Fun is at the core of Cleary’s style. He has an uncanny gift for mimicry: friends and associates get ersatz phone messages from Wayne Gretzky, Carl Yastrzemski, Brooke Shields. Cleary’s reputation for imposture is such that once, when former dean of Harvard College L. Fred Jewett got a call from Jacqueline Onassis, he insisted, not once, but twice, that “Cleary” drop the fake voice.

Thus, in sports as elsewhere, Cleary has followed his calling as an impresario of fun. He worries that changes in athletics—early specialization in one sport, the disappearance of freshman teams, the rise of out-of-season sports like spring football and soccer—add to the pressure on young people and decrease their enjoyment. “I’ve never skated in the summer in my life,” he says. “Kids now play more games in a year than I did in my whole career!

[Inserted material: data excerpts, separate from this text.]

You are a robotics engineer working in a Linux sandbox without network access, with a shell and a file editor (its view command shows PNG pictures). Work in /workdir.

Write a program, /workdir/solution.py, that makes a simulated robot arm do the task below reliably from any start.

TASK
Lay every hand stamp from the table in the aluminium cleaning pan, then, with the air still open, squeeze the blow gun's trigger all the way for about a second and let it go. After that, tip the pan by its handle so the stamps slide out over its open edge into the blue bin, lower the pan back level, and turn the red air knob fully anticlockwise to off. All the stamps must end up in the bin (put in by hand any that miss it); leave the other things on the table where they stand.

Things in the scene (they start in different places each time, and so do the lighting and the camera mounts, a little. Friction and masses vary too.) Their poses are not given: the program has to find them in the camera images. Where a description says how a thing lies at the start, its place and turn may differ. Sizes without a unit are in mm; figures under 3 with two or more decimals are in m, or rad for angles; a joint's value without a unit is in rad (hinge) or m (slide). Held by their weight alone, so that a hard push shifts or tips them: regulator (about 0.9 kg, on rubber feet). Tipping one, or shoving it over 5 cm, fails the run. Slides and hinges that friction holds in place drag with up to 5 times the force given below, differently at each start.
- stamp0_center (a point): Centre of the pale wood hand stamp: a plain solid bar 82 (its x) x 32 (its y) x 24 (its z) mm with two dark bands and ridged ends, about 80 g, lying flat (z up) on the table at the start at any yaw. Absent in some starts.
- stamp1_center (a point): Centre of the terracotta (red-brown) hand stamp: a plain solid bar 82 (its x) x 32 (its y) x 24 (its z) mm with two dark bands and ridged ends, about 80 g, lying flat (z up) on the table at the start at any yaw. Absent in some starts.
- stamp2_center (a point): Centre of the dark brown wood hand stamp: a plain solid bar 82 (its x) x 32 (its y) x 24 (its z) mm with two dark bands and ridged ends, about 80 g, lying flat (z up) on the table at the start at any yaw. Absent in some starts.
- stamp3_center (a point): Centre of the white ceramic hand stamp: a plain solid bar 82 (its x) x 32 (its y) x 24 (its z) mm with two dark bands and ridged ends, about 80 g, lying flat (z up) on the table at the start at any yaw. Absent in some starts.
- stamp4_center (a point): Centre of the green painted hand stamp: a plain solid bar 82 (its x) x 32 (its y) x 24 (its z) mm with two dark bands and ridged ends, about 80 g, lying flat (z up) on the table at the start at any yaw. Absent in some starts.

But I wonder if they have as much fun as we did.”

Or, he might say, as much fun as we do: every year, from November to March, a group of hockey-playing alumni gathers Sunday mornings at the Harvard rink, chooses up sides, and plays a game. The play is rather crisp: the skaters include three winners of the Hobey Baker Award (the top honor in men’s college hockey), all coached by Cleary, who, at 66, is dean of the ice. “It’s what athletics is all about,” he says. “After the last roar of the crowd fades and the last whistle blows, what matters are the friendships, the memories, and the disciplines you take away. That’s why we play every Sunday."